Synthetic mini-protein binders may provide a new class of drugs
Scientists at the University of Washington (UW) have designed mini-protein binders on a computer platform, which are not naturally occurring and may potentially be possible drug candidates.
“These mini-protein binders have the potential of becoming a new class of drugs that bridge the gap between small molecule drugs and biologics. Like monoclonal antibodies, they can be designed to bind to targets with high selectivity, but they are more stable and easier to produce and to administer,” said David Baker, professor of biochemistry at the University of Washington School of Medicine and director of the UW Institute for Protein Design, who led the multi-institutional research project.

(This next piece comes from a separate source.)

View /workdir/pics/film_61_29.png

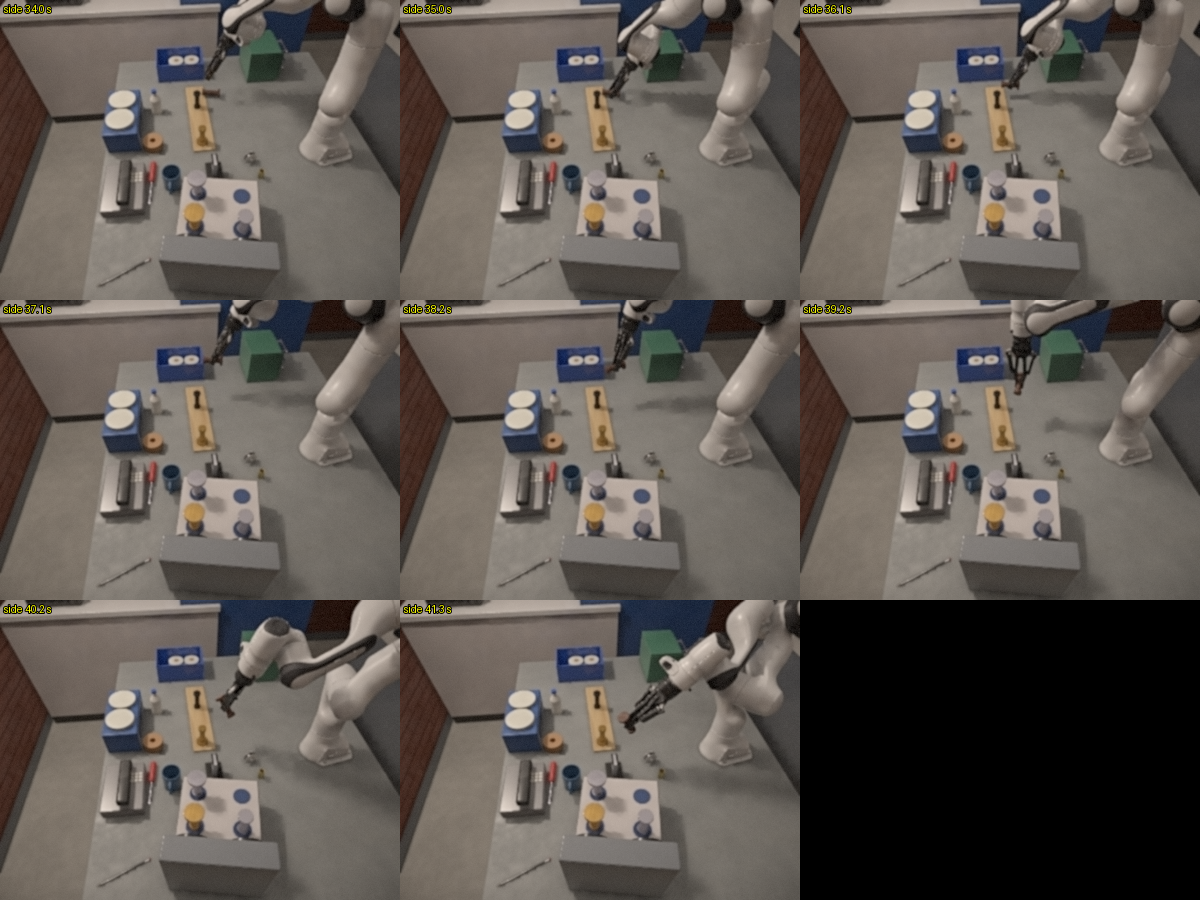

The study, which has been published by the journal Nature, used a computer platform, Rosetta, that was developed by Baker and colleagues to design thousands of short proteins that were predicted to bund tightly to the molecular target. As a result of the short length of the proteins (only 40 amino acids) they have a high level of stability and can be stored without refrigeration.
When previously created, protein-binder drugs were usually re-engineered versions of naturally occurring proteins. As these newly designed mini protein-binders are original molecules, it is possible to tailor them to fit targets more tightly and can be modified and refined more easily.
In this study, two sets of proteins were designed — one set to prevent influenza from invading cells and the other to bind and neutralise a nerve toxin from botulism. Using Rosetta, the team identified amino-acid sequences of thousands of short proteins that would fit and bind to the influenza and botulinum targets. Then they created short pieces of DNA that coded each of these proteins, grew the proteins in yeast cells and examined how tightly they bound to the targets.
With this method, the researchers were able to design and test 22,660 proteins, from which more than 2,000 were found to bind to the targets with a high affinity.
In evaluating the proteins that bound to the target the best, it was found that the anti-influenza proteins neutralised viruses in cell culture and the others prevented the botulinum toxin from entering brain cells.
When using one of the proteins in a nasal spray on mice, the team found that it completed protected the subject from flu when administered before or up to 72 hours after exposure.
Additionally, the team reported that when testing a subset of proteins, stability was demonstrated and high temperatures were not found to inactivate them either, unlike antibodies.